Monday, September 9, 2013

UK long-term growth seen at 1%; Signing out in South Africa; India's subsidies for golf and grain


1 UK long-term growth seen at 1% (Katie Allen in The Guardian) Britain's economic growth will be limited to just 1% in the longer term as higher government spending, dwindling North Sea oil stocks and an ageing population all take their toll on the country's potential output, a group of economists has warned.

Tempering the recent spate of upbeat news on the UK and chancellor George Osborne’s assertion that the economy has “turned a corner”, a new paper predicts a post-crisis era of sluggish growth. The long-term, sustainable growth rate in the UK may be only 1%, compared with the 2.5% that the Treasury thought standard from the 1980s to the 2000s, according to a discussion paper for free-market thinktank the Institute of Economic Affairs.

"Until 2008 the UK had got used to our economy doubling in size every 25 years: unless action is taken it will now only double in size every 70 years," says the group of economists, which includes former Treasury adviser and UK Independence Party candidate Tim Congdon, and Andrew Lilico, the managing director of Europe Economics, an economics consultancy.

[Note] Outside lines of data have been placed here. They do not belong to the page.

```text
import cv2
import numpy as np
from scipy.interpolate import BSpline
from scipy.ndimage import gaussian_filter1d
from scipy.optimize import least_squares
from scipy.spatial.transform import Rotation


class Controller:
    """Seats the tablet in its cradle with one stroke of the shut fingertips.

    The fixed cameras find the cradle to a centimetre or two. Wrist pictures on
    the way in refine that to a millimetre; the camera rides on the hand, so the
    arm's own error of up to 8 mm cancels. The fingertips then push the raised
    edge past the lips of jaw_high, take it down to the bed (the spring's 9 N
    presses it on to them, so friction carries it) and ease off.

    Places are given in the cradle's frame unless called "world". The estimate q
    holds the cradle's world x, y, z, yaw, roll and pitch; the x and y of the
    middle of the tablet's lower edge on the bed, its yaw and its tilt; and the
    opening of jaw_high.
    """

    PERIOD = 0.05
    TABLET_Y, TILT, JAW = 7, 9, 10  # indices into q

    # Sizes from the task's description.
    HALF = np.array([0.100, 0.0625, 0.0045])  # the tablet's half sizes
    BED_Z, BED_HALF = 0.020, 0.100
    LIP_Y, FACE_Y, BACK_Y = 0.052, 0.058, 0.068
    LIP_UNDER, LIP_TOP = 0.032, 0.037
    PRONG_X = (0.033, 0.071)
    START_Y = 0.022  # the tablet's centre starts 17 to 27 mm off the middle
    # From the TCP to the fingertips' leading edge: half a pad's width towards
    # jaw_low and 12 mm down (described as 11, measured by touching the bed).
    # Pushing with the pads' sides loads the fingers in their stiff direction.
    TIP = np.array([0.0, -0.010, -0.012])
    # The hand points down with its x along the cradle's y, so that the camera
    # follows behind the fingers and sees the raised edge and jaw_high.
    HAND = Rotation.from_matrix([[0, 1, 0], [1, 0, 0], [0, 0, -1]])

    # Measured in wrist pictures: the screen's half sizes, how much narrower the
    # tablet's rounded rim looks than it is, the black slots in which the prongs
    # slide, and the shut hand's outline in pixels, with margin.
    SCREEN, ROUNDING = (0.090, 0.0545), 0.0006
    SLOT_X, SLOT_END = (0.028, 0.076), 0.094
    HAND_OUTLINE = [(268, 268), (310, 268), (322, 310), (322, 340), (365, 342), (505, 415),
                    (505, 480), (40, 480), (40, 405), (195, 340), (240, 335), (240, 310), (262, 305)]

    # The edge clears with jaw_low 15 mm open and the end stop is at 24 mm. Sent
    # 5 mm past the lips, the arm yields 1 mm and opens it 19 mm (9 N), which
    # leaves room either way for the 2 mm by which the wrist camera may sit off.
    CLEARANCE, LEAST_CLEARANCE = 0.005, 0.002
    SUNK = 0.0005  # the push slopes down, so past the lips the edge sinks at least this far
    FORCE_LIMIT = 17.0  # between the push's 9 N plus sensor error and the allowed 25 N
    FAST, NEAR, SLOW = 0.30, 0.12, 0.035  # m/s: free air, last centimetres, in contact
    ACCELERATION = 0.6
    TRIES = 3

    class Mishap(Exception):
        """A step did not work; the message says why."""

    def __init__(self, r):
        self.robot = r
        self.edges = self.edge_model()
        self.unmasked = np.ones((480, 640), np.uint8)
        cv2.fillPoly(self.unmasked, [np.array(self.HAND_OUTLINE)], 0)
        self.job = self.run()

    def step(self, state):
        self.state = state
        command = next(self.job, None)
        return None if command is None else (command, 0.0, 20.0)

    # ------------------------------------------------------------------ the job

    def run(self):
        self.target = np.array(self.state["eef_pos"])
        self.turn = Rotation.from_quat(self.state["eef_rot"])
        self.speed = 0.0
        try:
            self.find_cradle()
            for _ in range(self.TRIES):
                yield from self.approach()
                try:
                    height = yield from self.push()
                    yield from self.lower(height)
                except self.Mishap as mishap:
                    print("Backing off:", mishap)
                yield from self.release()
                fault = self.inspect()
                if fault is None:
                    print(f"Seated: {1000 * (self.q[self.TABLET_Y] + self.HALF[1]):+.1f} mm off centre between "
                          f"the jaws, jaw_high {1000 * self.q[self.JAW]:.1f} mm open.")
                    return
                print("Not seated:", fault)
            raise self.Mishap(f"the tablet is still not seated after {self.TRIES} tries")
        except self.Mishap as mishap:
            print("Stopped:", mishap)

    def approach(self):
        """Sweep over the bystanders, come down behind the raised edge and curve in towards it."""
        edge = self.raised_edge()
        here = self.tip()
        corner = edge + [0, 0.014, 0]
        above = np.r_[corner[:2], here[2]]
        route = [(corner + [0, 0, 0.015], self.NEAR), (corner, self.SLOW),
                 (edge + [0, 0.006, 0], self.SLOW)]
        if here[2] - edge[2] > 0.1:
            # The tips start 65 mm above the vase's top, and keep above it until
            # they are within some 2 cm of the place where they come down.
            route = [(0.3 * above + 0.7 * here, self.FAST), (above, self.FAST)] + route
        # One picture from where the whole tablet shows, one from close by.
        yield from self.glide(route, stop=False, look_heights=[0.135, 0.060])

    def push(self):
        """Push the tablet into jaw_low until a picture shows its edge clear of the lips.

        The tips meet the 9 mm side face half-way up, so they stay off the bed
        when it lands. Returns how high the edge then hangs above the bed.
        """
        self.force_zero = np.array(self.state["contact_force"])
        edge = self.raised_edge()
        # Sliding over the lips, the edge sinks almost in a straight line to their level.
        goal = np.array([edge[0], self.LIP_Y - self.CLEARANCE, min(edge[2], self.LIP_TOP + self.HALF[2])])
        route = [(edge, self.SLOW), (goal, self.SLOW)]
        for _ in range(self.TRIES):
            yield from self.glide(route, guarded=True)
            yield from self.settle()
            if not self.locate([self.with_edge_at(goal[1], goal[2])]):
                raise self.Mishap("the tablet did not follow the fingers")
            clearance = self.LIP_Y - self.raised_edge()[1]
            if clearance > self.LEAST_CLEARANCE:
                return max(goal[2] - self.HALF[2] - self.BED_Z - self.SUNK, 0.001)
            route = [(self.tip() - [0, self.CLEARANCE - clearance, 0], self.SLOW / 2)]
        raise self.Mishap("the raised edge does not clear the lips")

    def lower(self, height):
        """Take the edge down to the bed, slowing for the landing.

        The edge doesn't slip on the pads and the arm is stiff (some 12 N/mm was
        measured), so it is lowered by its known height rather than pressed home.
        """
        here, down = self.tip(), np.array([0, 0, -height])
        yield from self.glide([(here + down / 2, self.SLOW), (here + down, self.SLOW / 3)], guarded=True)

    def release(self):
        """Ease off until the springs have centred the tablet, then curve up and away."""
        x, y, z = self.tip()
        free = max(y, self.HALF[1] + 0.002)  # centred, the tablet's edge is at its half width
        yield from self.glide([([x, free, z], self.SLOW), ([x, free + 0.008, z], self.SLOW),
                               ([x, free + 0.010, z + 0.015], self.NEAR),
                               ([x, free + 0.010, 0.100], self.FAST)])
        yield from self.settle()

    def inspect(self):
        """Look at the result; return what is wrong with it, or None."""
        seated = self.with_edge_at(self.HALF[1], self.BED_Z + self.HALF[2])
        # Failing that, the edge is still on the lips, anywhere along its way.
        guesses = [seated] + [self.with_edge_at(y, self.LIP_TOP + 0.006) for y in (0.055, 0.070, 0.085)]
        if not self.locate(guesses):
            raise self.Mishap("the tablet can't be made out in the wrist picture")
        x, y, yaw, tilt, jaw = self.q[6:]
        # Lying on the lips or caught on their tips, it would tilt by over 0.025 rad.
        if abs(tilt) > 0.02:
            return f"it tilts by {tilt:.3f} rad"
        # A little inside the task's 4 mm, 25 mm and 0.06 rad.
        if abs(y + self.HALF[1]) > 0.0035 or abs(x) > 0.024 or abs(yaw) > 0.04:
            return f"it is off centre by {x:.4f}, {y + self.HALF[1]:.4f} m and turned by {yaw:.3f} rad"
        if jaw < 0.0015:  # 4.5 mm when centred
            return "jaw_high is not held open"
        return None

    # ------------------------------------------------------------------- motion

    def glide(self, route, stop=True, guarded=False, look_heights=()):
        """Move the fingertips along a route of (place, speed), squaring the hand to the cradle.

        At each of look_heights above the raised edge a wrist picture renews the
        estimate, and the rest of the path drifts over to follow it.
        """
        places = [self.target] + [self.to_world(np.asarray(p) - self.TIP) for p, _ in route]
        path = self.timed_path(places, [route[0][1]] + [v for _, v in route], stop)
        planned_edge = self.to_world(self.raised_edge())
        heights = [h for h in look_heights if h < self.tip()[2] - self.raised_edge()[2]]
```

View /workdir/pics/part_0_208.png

They highlight the weakest recovery in "industrial history" and blame a lack of growth for the government's deficit reduction plan being off target.

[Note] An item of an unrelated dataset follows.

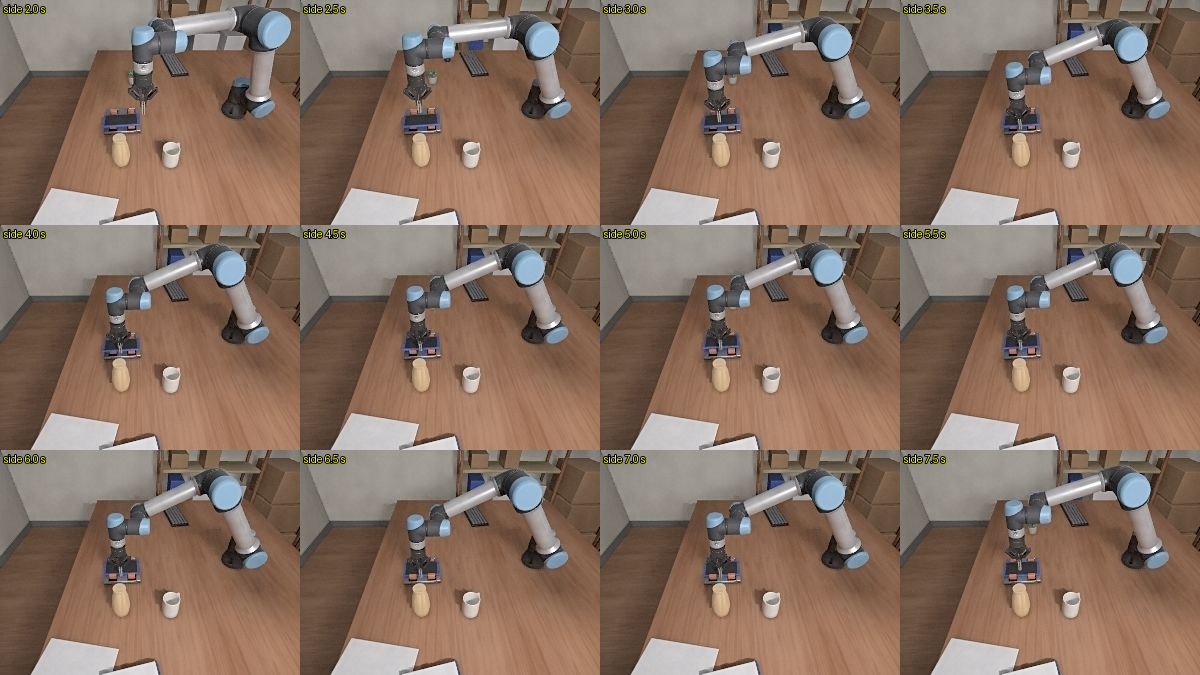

Predicting sluggish growth rates, the IEA authors blame higher government spending and tax as a proportion of GDP, more regulation of energy and financial services, the depletion of North Sea oil, higher debt levels for government, business and households relative to GDP. The paper advocates "bold" reforms if the UK wants to get back to sustainable growth rates of around 2% or more over the long run, including: the rolling back of government activity and influence; the regeneration of affordable credit channels to unencumbered households and businesses; and the implementation of radical supply-side measures.

2 Signing out in South Africa (Justice Malala in Johannesburg Times) Countries become basket cases when good men and women check out of the system. Think of what happened in 2008 when the electricity outages ravaged large parts of the country. The economy lost billions of rands. We had a spike in generator sales then as people decided that they did not have confidence in the country's power supply system. They were saying goodbye to Eskom and to South Africa. They were checking out. They had given up on the system.

Think about what the same people who are opting out of the electricity grid have opted out of already. They no longer trust the police, so they are already paying security companies to look after them while they live behind electric fences and high walls. They do not trust the water supply, so they have sunk wells in their yards. They do not trust state education, so they send their children to private schools.

And they no longer comment on, or follow the country's politics because they feel powerless as monstrosities such as Nkandla are built while the Guptas land their jets at Waterkloof Air Force base with impunity. They keep their heads down and make money. This is the moment which is most brilliantly described by Dele Olojede, the Pulitzer Prize-winning journalist. Speaking of his native Nigeria in 2005, he said: "We live in a Hobbesian jungle, where every man is for himself and the concept of the common good has become totally alien.

Think of all the countries you know in which the elite has signed out of the system. There is a collective name for them: banana republics. We must avoid being counted among them.

3 India’s subsidies for golf and grain (Amit Baruah in Dawn) The Delhi Golf Club in the heart of New Delhi is a superb piece of real estate. It’s also a hangout of the rich and the powerful, a cosy bunch using these 179 acres of prime, prime land in the heart of India’s capital. The tightly-controlled club pays Rs 582,000 as annual rent to the government. A Right to Information reply published in the Hindustan Times newspaper last week valued the land at Rs 467.72 billion. So, this club actually pays a rent of Rs 48,500 per month for a piece of land, whose per acre value is just over Rs 2.60 billion.

Me, even with my limited arithmetic, knows that the value of the land and the rent being paid don’t match up. The rent should be much, much more. Say, a minimum of Rs 5 billion per year? A new rent would also mean increased membership fees. It’s highly unlikely given the cosy nexus that operates that the annual rent will go up. To think otherwise would be naive.

Now, let’s shift the scene to another part of Delhi – Tughlakabad. The whole of last week thousands of people thronged the local Sub-Divisional Magistrate’s office looking for “forms”. So, what was all the fuss about? The Delhi Government had begun implementing the National Food Safety Bill that allows millets, wheat and rice @ Rs 1, 2 & 3 per kilo to every member of an eligible household under a new and expanded public distribution system. And, the crowds wanted to register for the new scheme.

The scheme will cover 813 million Indians, a massively ambitious exercise whose merits and demerits have been much debated. Sixty-seven per cent of India – 75 per cent rural and 50 per cent urban – is to be covered by this scheme. The scene at the SDM’s office in Tughlakabad, which unfortunately didn’t make it to the newspaper editions or television screens, is a powerful reminder that India’s electorate wants food grain at a subsidised rate. Between the subsidy for golf and grain, no prizes for guessing where my sympathies lie.